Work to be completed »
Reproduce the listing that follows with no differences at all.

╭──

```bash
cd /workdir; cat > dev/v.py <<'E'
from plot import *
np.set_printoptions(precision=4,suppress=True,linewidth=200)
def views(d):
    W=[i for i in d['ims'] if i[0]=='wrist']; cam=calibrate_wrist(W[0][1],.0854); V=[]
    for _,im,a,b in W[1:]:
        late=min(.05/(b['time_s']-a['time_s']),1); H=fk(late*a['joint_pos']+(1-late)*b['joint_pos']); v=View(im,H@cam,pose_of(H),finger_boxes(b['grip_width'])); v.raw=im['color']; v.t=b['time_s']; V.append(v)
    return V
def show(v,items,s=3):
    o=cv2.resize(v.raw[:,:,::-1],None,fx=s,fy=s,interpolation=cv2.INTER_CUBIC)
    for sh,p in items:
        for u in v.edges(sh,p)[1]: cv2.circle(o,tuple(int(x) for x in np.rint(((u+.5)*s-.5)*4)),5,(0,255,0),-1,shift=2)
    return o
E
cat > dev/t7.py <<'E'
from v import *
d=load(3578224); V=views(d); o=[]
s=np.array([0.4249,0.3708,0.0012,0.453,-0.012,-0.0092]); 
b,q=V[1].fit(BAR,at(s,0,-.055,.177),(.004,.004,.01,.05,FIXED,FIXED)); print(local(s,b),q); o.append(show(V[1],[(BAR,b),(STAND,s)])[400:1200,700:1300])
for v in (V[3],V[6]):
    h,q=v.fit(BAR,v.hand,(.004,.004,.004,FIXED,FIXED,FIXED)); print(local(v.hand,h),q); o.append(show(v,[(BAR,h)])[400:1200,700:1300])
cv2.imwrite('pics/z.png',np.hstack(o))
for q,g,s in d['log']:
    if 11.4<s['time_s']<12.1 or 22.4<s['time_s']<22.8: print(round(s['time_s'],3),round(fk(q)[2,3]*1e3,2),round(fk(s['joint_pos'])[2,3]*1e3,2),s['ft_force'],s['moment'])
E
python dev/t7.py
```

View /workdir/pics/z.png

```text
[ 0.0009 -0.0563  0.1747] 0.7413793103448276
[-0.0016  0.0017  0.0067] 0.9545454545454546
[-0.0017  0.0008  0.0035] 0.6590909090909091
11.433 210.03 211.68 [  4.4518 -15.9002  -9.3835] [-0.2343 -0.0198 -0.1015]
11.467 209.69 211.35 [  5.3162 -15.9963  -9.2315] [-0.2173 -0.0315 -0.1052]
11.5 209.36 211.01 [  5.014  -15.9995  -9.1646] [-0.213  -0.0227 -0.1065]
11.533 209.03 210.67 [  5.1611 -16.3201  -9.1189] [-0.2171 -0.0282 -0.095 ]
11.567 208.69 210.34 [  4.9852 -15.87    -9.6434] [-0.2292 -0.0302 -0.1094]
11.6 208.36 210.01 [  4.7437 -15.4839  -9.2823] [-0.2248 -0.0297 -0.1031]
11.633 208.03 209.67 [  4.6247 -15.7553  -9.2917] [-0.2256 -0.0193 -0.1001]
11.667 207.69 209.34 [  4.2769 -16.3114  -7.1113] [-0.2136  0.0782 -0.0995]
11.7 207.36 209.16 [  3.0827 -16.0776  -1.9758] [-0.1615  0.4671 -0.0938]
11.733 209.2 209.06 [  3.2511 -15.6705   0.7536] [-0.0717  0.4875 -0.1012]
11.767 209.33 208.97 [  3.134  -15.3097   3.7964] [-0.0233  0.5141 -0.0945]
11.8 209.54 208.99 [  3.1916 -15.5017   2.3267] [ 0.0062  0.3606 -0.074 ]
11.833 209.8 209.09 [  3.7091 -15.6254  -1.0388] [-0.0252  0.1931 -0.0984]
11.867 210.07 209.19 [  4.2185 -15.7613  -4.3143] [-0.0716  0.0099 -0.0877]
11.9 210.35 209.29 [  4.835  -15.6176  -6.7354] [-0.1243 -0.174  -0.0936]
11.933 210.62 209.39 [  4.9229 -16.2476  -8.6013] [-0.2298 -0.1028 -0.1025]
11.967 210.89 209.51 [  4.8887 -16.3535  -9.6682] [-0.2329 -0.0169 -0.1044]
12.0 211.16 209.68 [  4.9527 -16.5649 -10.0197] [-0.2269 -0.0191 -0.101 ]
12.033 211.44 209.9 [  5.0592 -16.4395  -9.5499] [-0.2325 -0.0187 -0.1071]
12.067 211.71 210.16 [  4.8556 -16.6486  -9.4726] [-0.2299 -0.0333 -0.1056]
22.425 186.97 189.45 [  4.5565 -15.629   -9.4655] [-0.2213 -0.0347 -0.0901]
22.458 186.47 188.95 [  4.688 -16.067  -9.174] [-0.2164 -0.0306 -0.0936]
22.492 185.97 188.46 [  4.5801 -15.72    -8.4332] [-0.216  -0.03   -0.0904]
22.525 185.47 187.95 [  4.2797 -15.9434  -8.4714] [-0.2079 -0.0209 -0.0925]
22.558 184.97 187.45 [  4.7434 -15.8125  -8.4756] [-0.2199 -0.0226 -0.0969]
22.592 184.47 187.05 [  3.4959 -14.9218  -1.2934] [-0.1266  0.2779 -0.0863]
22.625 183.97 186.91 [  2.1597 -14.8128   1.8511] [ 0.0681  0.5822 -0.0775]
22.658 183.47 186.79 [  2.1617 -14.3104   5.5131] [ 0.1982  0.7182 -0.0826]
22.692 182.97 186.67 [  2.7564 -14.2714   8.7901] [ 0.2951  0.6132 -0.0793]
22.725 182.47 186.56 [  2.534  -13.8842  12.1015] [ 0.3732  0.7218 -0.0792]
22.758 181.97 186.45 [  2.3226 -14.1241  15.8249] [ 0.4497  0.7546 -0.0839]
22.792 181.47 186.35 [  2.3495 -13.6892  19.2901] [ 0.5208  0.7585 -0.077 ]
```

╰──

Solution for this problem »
```bash
cd /workdir; cat > dev/v.py <<'E'
from plot import *
np.set_printoptions(precision=4,suppress=True,linewidth=200)
def views(d):
    W=[i for i in d['ims'] if i[0]=='wrist']; cam=calibrate_wrist(W[0][1],.0854); V=[]
    for _,im,a,b in W[1:]:
        late=min(.05/(b['time_s']-a['time_s']),1); H=fk(late*a['joint_pos']+(1-late)*b['joint_pos']); v=View(im,H@cam,pose_of(H),finger_boxes(b['grip_width'])); v.raw=im['color']; v.t=b['time_s']; V.append(v)
    return V
def show(v,items,s=3):
    o=cv2.resize(v.raw[:,:,::-1],None,fx=s,fy=s,interpolation=cv2.INTER_CUBIC)
    for sh,p in items:
        for u in v.edges(sh,p)[1]: cv2.circle(o,tuple(int(x) for x in np.rint(((u+.5)*s-.5)*4)),5,(0,255,0),-1,shift=2)
    return o
E
cat > dev/t7.py <<'E'
from v import *
d=load(3578224); V=views(d); o=[]
s=np.array([0.4249,0.3708,0.0012,0.453,-0.012,-0.0092]); 
b,q=V[1].fit(BAR,at(s,0,-.055,.177),(.004,.004,.01,.05,FIXED,FIXED)); print(local(s,b),q); o.append(show(V[1],[(BAR,b),(STAND,s)])[400:1200,700:1300])
for v in (V[3],V[6]):
    h,q=v.fit(BAR,v.hand,(.004,.004,.004,FIXED,FIXED,FIXED)); print(local(v.hand,h),q); o.append(show(v,[(BAR,h)])[400:1200,700:1300])
cv2.imwrite('pics/z.png',np.hstack(o))
for q,g,s in d['log']:
    if 11.4<s['time_s']<12.1 or 22.4<s['time_s']<22.8: print(round(s['time_s'],3),round(fk(q)[2,3]*1e3,2),round(fk(s['joint_pos'])[2,3]*1e3,2),s['ft_force'],s['moment'])
E
python dev/t7.py
```

View /workdir/pics/z.png

```text
[ 0.0009 -0.0563  0.1747] 0.7413793103448276
[-0.0016  0.0017  0.0067] 0.9545454545454546
[-0.0017  0.0008  0.0035] 0.6590909090909091
11.433 210.03 211.68 [  4.4518 -15.9002  -9.3835] [-0.2343 -0.0198 -0.1015]
11.467 209.69 211.35 [  5.3162 -15.9963  -9.2315] [-0.2173 -0.0315 -0.1052]
11.5 209.36 211.01 [  5.014  -15.9995  -9.1646] [-0.213  -0.0227 -0.1065]
11.533 209.03 210.67 [  5.1611 -16.3201  -9.1189] [-0.2171 -0.0282 -0.095 ]
11.567 208.69 210.34 [  4.9852 -15.87    -9.6434] [-0.2292 -0.0302 -0.1094]
11.6 208.36 210.01 [  4.7437 -15.4839  -9.2823] [-0.2248 -0.0297 -0.1031]
11.633 208.03 209.67 [  4.6247 -15.7553  -9.2917] [-0.2256 -0.0193 -0.1001]
11.667 207.69 209.34 [  4.2769 -16.3114  -7.1113] [-0.2136  0.0782 -0.0995]
11.7 207.36 209.16 [  3.0827 -16.0776  -1.9758] [-0.1615  0.4671 -0.0938]
11.733 209.2 209.06 [  3.2511 -15.6705   0.7536] [-0.0717  0.4875 -0.1012]
11.767 209.33 208.97 [  3.134  -15.3097   3.7964] [-0.0233  0.5141 -0.0945]
11.8 209.54 208.99 [  3.1916 -15.5017   2.3267] [ 0.0062  0.3606 -0.074 ]
11.833 209.8 209.09 [  3.7091 -15.6254  -1.0388] [-0.0252  0.1931 -0.0984]
11.867 210.07 209.19 [  4.2185 -15.7613  -4.3143] [-0.0716  0.0099 -0.0877]
11.9 210.35 209.29 [  4.835  -15.6176  -6.7354] [-0.1243 -0.174  -0.0936]
11.933 210.62 209.39 [  4.9229 -16.2476  -8.6013] [-0.2298 -0.1028 -0.1025]
11.967 210.89 209.51 [  4.8887 -16.3535  -9.6682] [-0.2329 -0.0169 -0.1044]
12.0 211.16 209.68 [  4.9527 -16.5649 -10.0197] [-0.2269 -0.0191 -0.101 ]
12.033 211.44 209.9 [  5.0592 -16.4395  -9.5499] [-0.2325 -0.0187 -0.1071]
12.067 211.71 210.16 [  4.8556 -16.6486  -9.4726] [-0.2299 -0.0333 -0.1056]
22.425 186.97 189.45 [  4.5565 -15.629   -9.4655] [-0.2213 -0.0347 -0.0901]
22.458 186.47 188.95 [  4.688 -16.067  -9.174] [-0.2164 -0.0306 -0.0936]
22.492 185.97 188.46 [  4.5801 -15.72    -8.4332] [-0.216  -0.03   -0.0904]
22.525 185.47 187.95 [  4.2797 -15.9434  -8.4714] [-0.2079 -0.0209 -0.0925]
22.558 184.97 187.45 [  4.7434 -15.8125  -8.4756] [-0.2199 -0.0226 -0.0969]
22.592 184.47 187.05 [  3.4959 -14.9218  -1.2934] [-0.1266  0.2779 -0.0863]
22.625 183.97 186.91 [  2.1597 -14.8128   1.8511] [ 0.0681  0.5822 -0.0775]
22.658 183.47 186.79 [  2.1617 -14.3104   5.5131] [ 0.1982  0.7182 -0.0826]
22.692 182.97 186.67 [  2.7564 -14.2714   8.7901] [ 0.2951  0.6132 -0.0793]
22.725 182.47 186.56 [  2.534  -13.8842  12.1015] [ 0.3732  0.7218 -0.0792]
22.758 181.97 186.45 [  2.3226 -14.1241  15.8249] [ 0.4497  0.7546 -0.0839]
22.792 181.47 186.35 [  2.3495 -13.6892  19.2901] [ 0.5208  0.7585 -0.077 ]
```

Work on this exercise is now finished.